Here’s what I refer to as not having any choice:
1. Live, or
2. Die.
To me, that is no choice.
You have to choose the devil you know, right? And nobody knows what happens when you die.
The more fundamental issue, I think, is that none of us individually make a difference. We all know that a single activist, a single letter to an MP, a single complaint, does not generate much. It takes an attack of some kind en masse to create a real response. As a result, the ideal of the individual is diminished.

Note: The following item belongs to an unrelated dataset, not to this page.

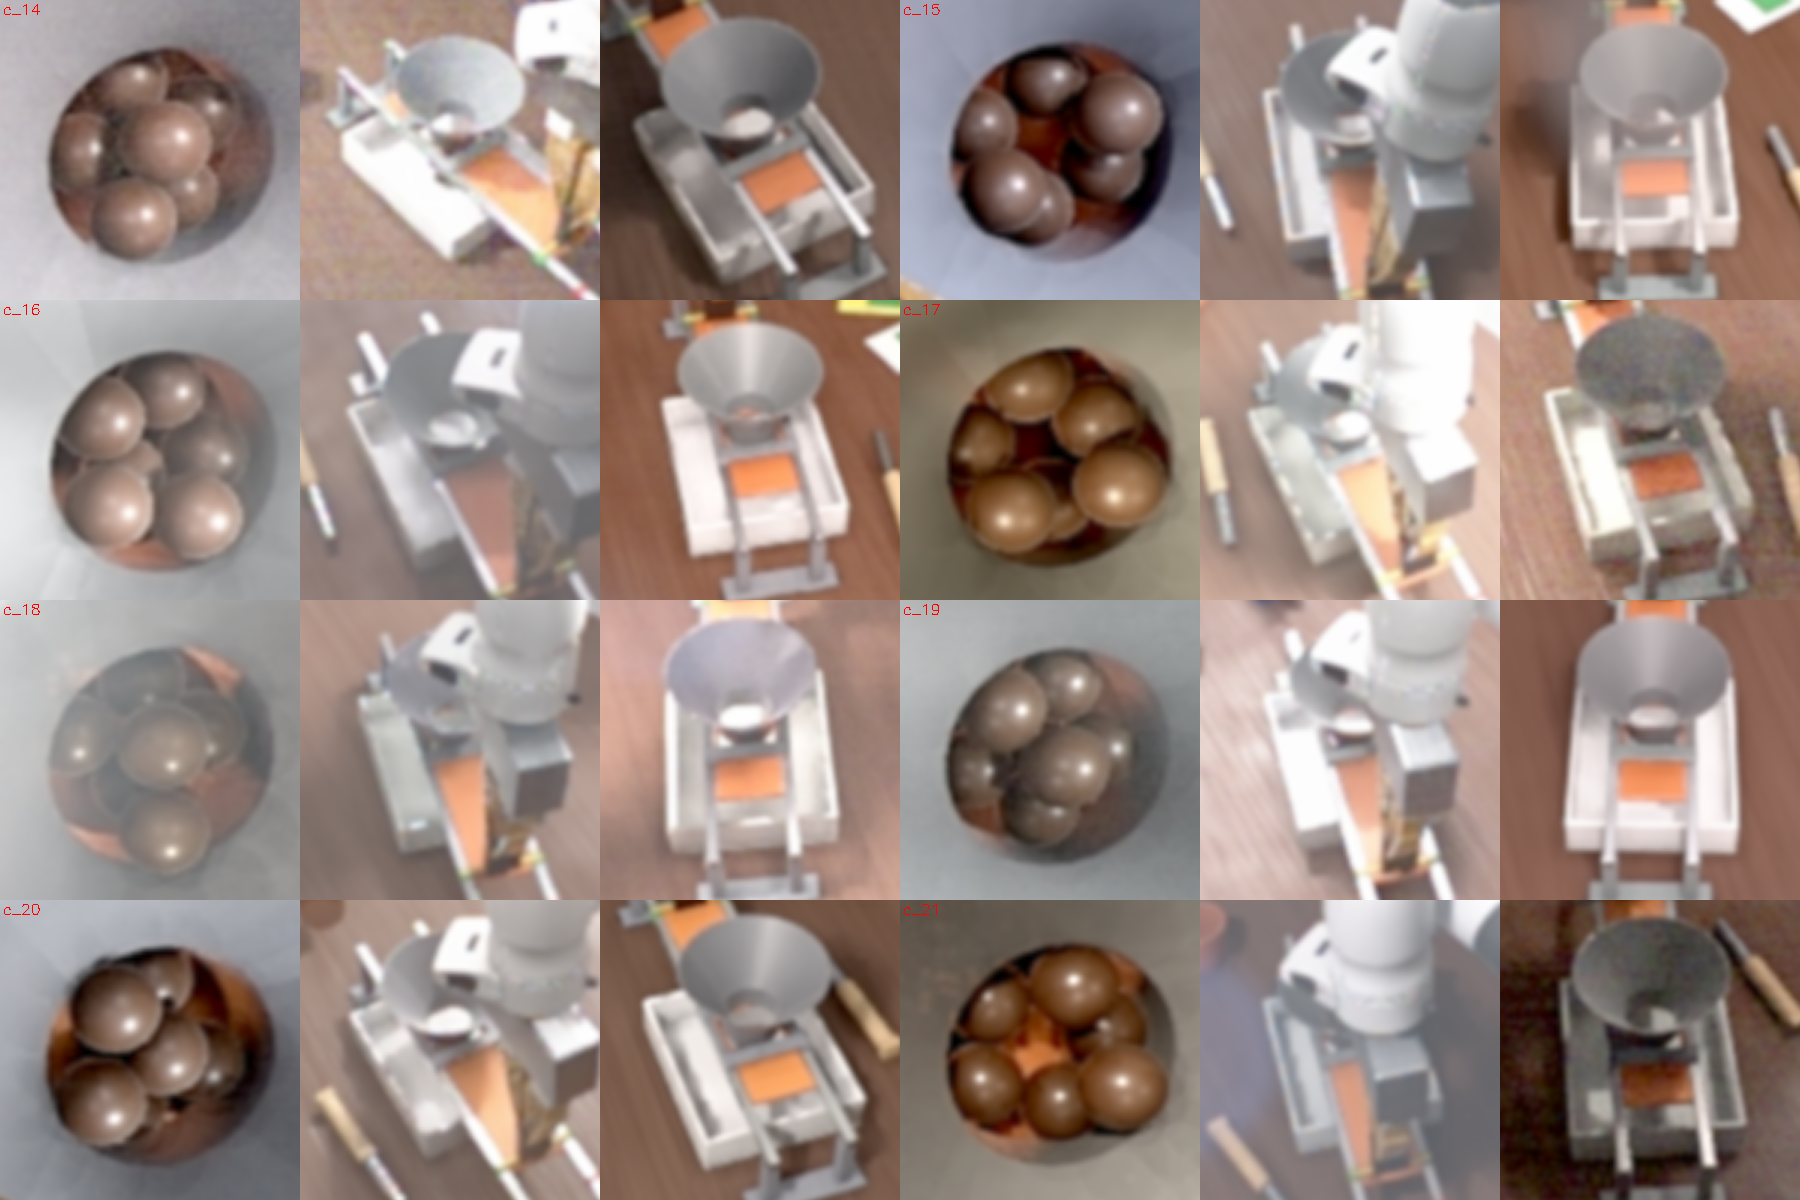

The most important thing, in my opinion, for a person to do is to believe that they’re affecting change on the individual level. By going to work you’re giving your kids a better standard of living, your wife a better car, your grandmother an acceptable home; but most importantly you have to consider the effect upon the people you work with. Doctors save lives, police officers (for the most part) protect the public, teachers equip students with many skills that are required for the rest of their lives. The thing people forget is that an individual can make a difference on an individual, and it’s important not to forget the ideal of individualism.
This seems like a rant, but I can sleep at night knowing I made a legitimate attempt to make the world a better place, even if it’s as small as teaching one person one thing.